Хэсина напряглась. Внезапно ее охватила уверенность, что Ся Чжун узнал об измене, узнал о визите в подземелья. Он видел ее лживое сердце насквозь. Он пришел заявить, что она не может стать королевой.

– Она не готова. – Неверие матери обожгло Хэсину, но это было ничто по сравнению со смертью от тысячи порезов. У нее закружилась голова. Когда министр заговорил, она изо всех сил старалась следить за его мыслью.

– Параграф 2.1.3. «Ни один правитель, будь он молод или стар, не может знать всего. Земли королевства обширны, и их населяет множество людей. Без постоянной помощи со стороны советников и министров даже самые опытные короли и королевы окажутся неспособны исполнять свой долг».

Когда он закончил, наступила тишина. Наконец ее нарушила королева.

– Убирайтесь вон из моих покоев, – приказала она. Только тогда Хэсина поняла, что хотел сказать Ся Чжун, зачитывая этот отрывок. Он пришел не для того, чтобы обличить ее. Наоборот, он убеждал королеву дать ей благословение.

– Подождите.

Министр низко поклонился и поднялся на ноги, разогнув сначала одно колено, потом другое. Он стал пятиться к двери, не оборачиваясь к королеве спиной – тем самым он выказывал ей величайшее уважение. Когда створки захлопнулись, Хэсина пожалела, что вернуть его было не в ее власти. Но это все равно ничего бы не изменило: ее мать уже приняла решение.

Хэсина сжала зубы, и у нее закололо в висках. Она стала опускать отвар.

Внезапно чаша как будто стала легче. В следующее мгновение Хэсина поняла, что ее пальцы больше не сжимают фарфор.

– Если ты действительно этого хочешь, прими корону. Прими мое благословение.

Хэсина не подняла головы, но задышала судорожнее и чаще. Она осмелилась надеяться.

– Можешь поставить королевство на колени. Мне плевать!

Мать выпустила чашу из рук, и она разбилась, залив пол отваром.

Королева рассмеялась, потом закашлялась. Она смеялась и кашляла одновременно. Половина служанок обступила ее, в то время как другие собрались вокруг Хэсины, подбирая осколки.
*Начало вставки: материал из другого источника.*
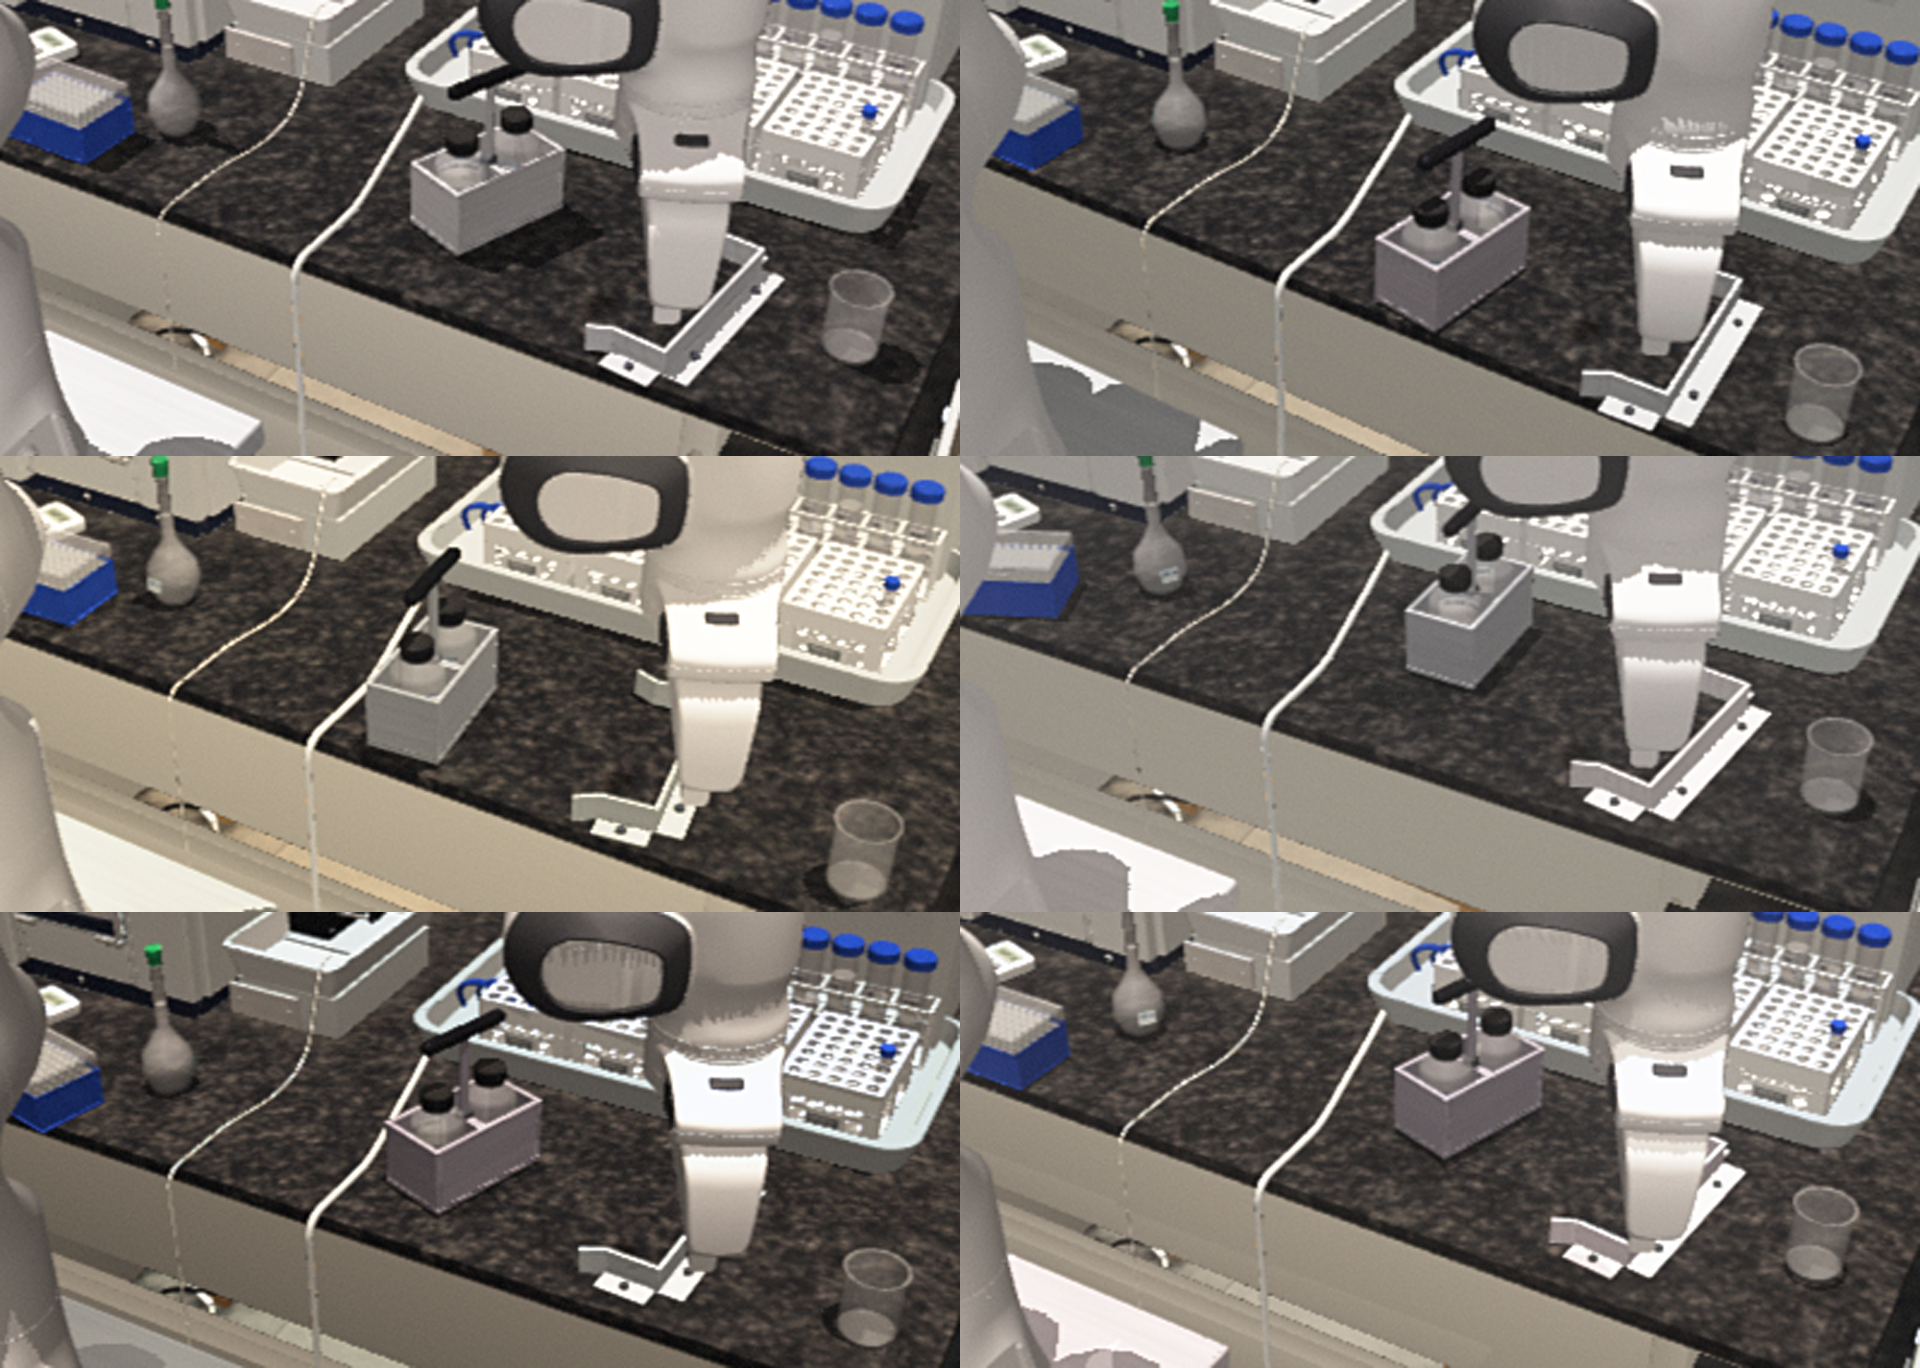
Хэсина не вставала с колен. Раньше она расплакалась бы, обвинив во всем себя, болезнь королевы, кого угодно и что угодно, только не мать, сердце которой было словно сделано из фарфора.

Но это время осталось в прошлом. Пока темно-зеленая жидкость растекалась все дальше, Хэсина положила на пол одну руку, опустила на нее другую и прижалась к ним лбом, совершая обряд коутоу[20]. Благодаря королеве Хэсина могла рискнуть всем ради отца – и даже больше чем всем. Благодаря королеве она могла действовать без сожалений.

– Ся Чжун! Подождите! – крикнула Хэсина, спеша за министром по крытой галерее.

Она знала, что ведет себя не по-королевски, но ей было все равно.

Министр обернулся.

– Спасибо вам, – сказала она, наконец поравнявшись с ним. Для человека, питавшегося, по слухам, лишь тофу с зеленым луком, он ходил поразительно быстро. От Северного дворца, в котором раньше располагались гаремы императоров, а теперь – кабинеты министров, их отделял один только сад камней.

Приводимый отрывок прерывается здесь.